Фалалей перекрестил возницу, погрозил ему пальцем и по-хозяйски уселся в сани. Самсон, немного замешкавшийся, последовал за другом.

— Что ты задумал? — спросил он неугомонного фельетониста. Тот, хотя сани и вихляли из стороны в сторону, умудрился вскрыть жертвенную кружку и вынуть оттуда денежки. — Куда мы едем?

— К Мурину, — лапидарно ответил фельетонист.

— Но мне господин Либид запретил являться к Мурину! — жалобно возразил Самсон.

— Помню, — кивнул Фалалей, — к Мурину поеду я. А тебе сейчас деньжат подкину. Хорошо, что в российской столице православные христиане сердобольные. Вон сколько пожертвовали.

— А что делать мне?

— Ты поедешь в гостиницу «Парадиз», проникнешь в номер Жозефинки, пока она прохлаждается с Муриным, и выкрадешь у нее любовные письма. Учить тебя, что ли, надо? А уж на основе этих писем мы такой фельетон завернем!

— А преступление по страсти? Кто его совершит?

— Еще не знаю, — небрежно уронил фельетонист. — Может быть, Мурин. Это в девятнадцатом веке репортеры сообщали о том, что уже произошло, а в двадцатом — интересные происшествия надо создавать. Я подброшу к нему в квартиру ведро с динамитом. Я отомщу негодяю, будет знать, как подкапываться под мою профессиональную репутацию. Я ему не прощу.

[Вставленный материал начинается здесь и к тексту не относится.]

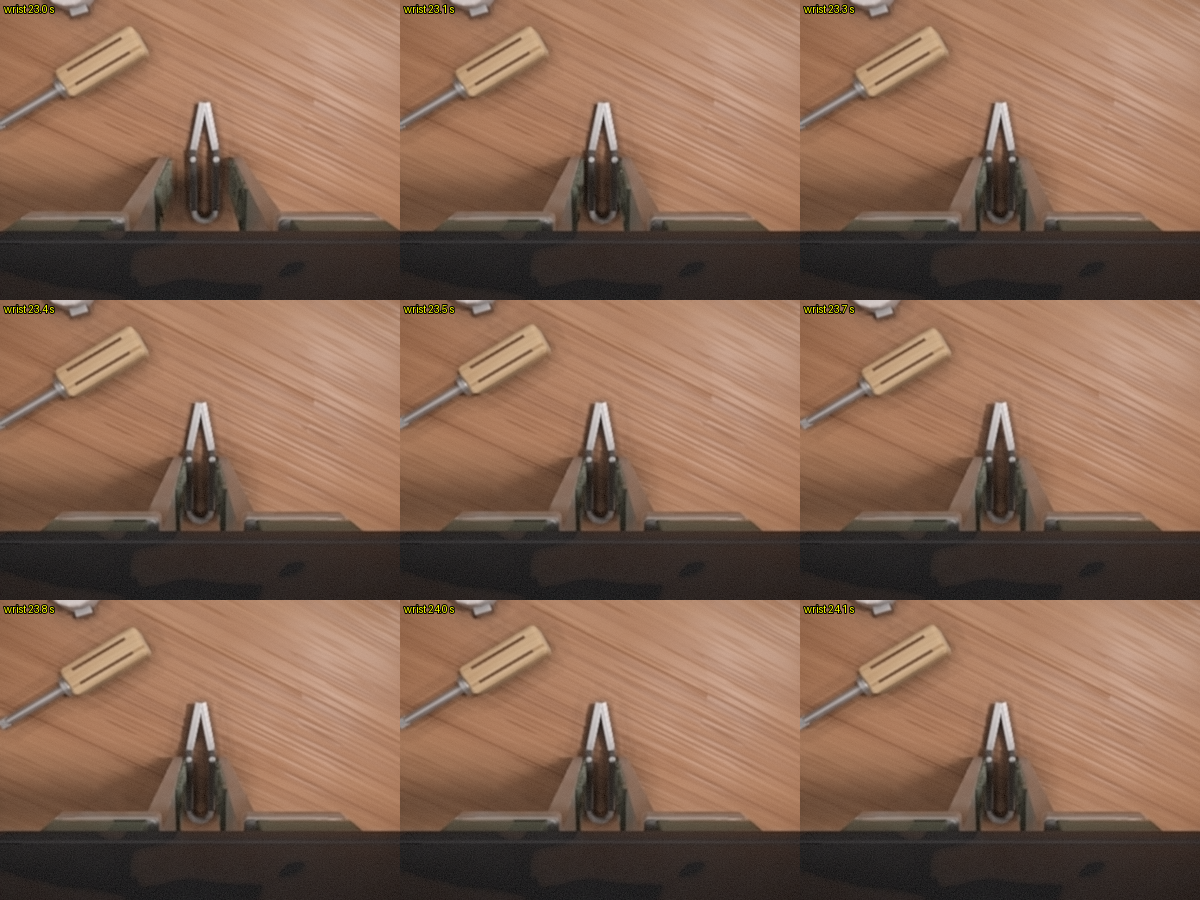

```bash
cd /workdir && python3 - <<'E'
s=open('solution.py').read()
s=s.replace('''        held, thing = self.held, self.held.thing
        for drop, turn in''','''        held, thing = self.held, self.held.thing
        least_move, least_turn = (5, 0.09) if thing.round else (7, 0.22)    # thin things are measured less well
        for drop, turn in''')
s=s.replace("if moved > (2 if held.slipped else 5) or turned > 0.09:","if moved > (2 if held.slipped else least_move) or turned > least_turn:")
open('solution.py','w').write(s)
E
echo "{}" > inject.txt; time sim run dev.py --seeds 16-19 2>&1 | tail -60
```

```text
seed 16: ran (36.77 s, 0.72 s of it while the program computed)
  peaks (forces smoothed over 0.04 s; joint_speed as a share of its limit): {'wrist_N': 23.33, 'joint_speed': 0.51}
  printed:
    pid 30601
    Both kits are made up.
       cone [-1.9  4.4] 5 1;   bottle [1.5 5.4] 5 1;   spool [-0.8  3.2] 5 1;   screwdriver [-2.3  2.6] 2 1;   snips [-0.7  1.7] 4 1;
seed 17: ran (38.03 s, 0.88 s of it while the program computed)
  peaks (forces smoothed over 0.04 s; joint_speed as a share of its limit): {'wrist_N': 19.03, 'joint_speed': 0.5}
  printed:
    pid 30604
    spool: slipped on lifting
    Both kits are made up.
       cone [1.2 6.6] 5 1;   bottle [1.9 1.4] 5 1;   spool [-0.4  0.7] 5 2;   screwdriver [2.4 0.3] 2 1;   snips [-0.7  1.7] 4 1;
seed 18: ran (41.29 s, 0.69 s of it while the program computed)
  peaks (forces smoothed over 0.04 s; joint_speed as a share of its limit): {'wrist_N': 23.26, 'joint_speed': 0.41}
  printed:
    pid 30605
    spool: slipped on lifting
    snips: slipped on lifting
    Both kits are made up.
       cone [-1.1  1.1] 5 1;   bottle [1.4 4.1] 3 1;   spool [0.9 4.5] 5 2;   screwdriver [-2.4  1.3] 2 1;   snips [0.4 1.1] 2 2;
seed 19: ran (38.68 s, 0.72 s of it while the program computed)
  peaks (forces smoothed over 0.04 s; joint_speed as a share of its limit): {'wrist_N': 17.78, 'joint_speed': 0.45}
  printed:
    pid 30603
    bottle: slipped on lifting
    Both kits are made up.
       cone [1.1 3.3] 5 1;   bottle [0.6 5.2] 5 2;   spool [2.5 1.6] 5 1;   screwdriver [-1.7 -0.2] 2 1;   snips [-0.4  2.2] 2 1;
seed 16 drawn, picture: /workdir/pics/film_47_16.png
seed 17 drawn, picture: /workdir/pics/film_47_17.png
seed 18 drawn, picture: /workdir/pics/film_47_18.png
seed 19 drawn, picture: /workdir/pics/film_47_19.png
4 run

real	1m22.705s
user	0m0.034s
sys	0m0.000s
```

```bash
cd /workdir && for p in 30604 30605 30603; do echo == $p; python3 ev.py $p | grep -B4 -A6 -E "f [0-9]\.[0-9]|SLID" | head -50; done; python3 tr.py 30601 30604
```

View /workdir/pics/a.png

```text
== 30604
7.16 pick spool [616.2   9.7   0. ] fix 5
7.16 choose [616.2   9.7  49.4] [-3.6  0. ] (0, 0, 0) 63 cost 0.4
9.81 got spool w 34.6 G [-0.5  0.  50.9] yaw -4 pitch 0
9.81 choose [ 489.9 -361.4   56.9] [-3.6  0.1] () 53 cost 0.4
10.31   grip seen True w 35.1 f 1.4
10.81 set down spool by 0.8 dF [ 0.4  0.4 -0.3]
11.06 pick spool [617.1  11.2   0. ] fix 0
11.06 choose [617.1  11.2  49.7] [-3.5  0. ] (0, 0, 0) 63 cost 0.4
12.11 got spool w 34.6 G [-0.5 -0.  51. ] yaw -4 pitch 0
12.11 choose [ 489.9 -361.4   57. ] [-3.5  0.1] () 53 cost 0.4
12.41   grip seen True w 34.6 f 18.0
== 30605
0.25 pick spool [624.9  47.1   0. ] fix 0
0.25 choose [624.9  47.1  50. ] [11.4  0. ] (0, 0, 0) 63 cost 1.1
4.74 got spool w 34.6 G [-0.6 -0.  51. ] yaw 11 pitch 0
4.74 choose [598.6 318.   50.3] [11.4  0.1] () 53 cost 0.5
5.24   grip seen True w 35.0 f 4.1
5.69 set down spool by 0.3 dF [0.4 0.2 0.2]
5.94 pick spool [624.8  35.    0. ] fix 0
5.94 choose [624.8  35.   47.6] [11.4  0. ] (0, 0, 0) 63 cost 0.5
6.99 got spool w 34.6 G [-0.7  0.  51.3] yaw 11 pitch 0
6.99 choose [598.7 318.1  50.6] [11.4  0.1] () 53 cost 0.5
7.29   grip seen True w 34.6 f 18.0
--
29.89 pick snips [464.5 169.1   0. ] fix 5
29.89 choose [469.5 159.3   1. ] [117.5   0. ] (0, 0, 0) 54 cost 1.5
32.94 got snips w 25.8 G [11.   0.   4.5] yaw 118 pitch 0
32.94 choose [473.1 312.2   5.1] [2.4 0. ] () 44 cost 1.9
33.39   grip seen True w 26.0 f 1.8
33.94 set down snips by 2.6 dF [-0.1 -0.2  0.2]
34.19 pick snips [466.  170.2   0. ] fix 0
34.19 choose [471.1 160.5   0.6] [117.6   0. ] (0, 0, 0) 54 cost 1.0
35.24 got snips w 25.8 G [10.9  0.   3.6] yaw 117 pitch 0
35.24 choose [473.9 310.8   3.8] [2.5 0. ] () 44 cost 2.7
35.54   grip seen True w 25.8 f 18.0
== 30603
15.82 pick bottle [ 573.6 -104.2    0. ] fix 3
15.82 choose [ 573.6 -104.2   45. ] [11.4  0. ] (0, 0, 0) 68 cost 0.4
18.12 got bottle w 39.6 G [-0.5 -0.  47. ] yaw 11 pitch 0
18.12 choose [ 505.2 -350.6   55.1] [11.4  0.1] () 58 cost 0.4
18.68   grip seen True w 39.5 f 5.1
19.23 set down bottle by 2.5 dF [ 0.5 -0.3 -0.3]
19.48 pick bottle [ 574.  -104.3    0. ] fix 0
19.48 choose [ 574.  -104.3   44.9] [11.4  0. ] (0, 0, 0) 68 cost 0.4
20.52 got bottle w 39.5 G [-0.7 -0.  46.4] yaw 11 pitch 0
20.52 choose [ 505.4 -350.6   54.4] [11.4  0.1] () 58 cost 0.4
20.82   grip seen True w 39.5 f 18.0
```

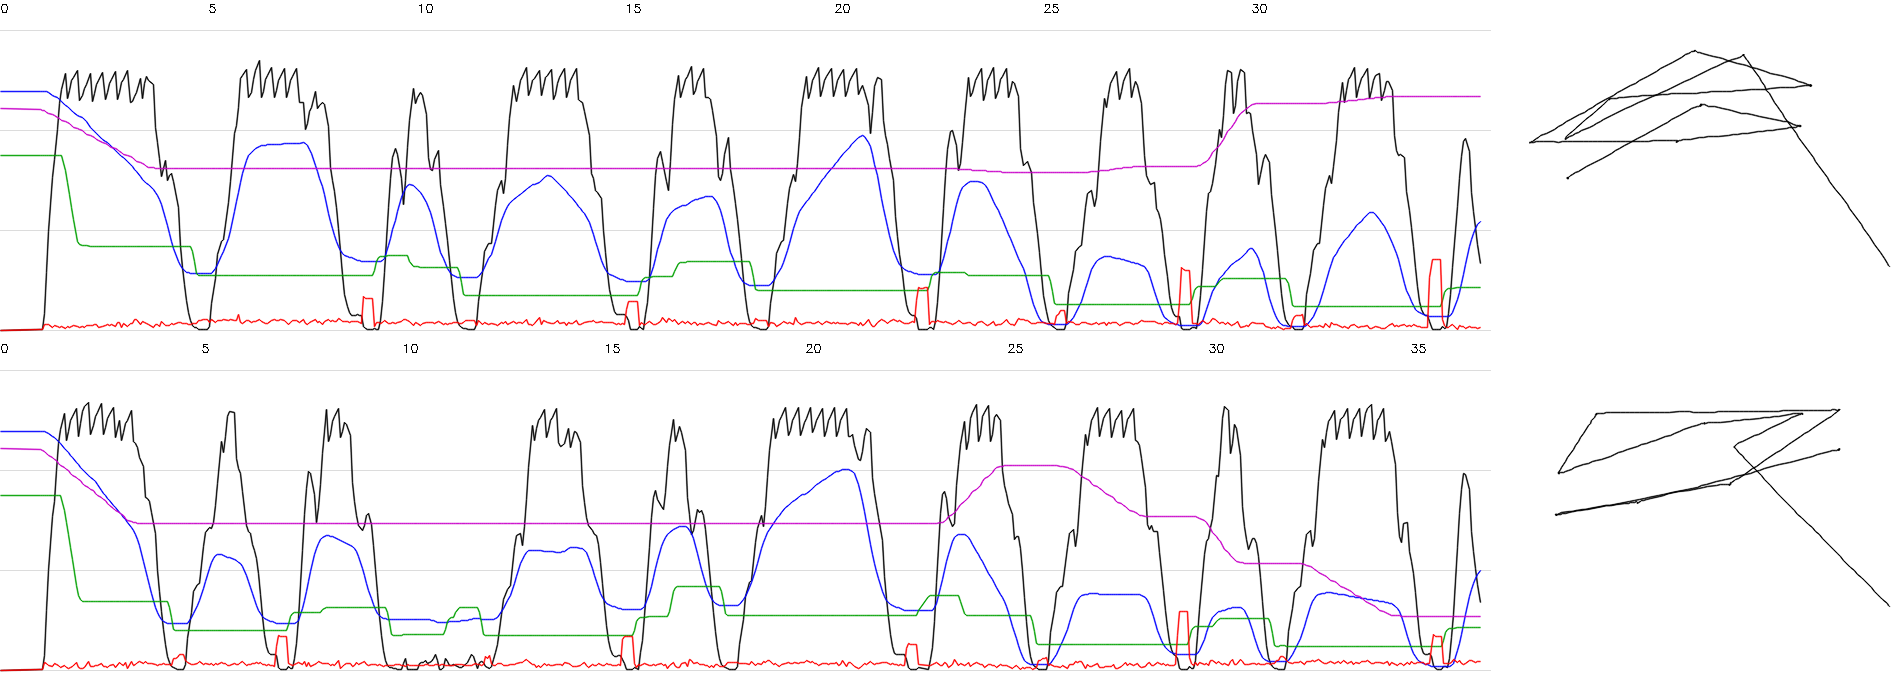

Самсон потерял дар речи от изумления. Впрочем, ответа от него никто и не требовал. Фалалей велел извозчику остановиться, вытолкнул стажера на тротуар, вручил ему деньги и пустую жертвенную кружку, подробно объяснил, как добраться до цели, потом вновь плотно укрылся полостью и ткнул возницу в спину. Самсон стоял на краю обледенелого тротуара и растерянно моргал слипшимися от снега ресницами.

А фельетонист тут же забыл о несчастном стажере, он не видел ничего сверхъестественного в поручении едва ли не в полночь проникнуть в номер известной актрисы синема. Тем более — в монашеском наряде. Черепанов со злорадством предвкушал, как он подложит свинью Мурину и какими красками расцветит свой фельетон о конкурсе красавиц.

Сани остановились, Фалалей щедро расплатился с извозчиком из денег, выданных ему дядей Пудом, прихватил ведро с динамитом и направился к дверям дома, где проживал Мурин. Он сообщил швейцару, что приглашен к известному журналисту. Швейцар испытующе посмотрел на визитера, но препятствовать церковнослужителю не стал.

По широкой лестнице лже-поп поднялся на площадку третьего этажа и остановился. На площадке… вальяжный господин Либид курил ароматную сигару и выпуклыми светло-карими глазами взирал на попа с ведром в руке. Потом прищурился и тихо засмеялся.

— Ну вы и шутник, господин Черепанов, — сказал он невозмутимо, — этот наряд вам очень к лицу. Не сразу вас и признал. Может, вам податься в монастырь? Все-таки ряса облагораживает человека — вы кажетесь солидным и умным.

— А вы здесь зачем? — неприязненно вопросил Фалалей.

Он никак не ожидал встретить особо доверенное лицо редакторши журнала «Флирт». В голове его роились мысли одна другой гаже. Он досадовал, что с поличным предстал перед помощником присяжного поверенного. Если он узнает, что в ведре динамит, то неприятных объяснений и угроз не избежать.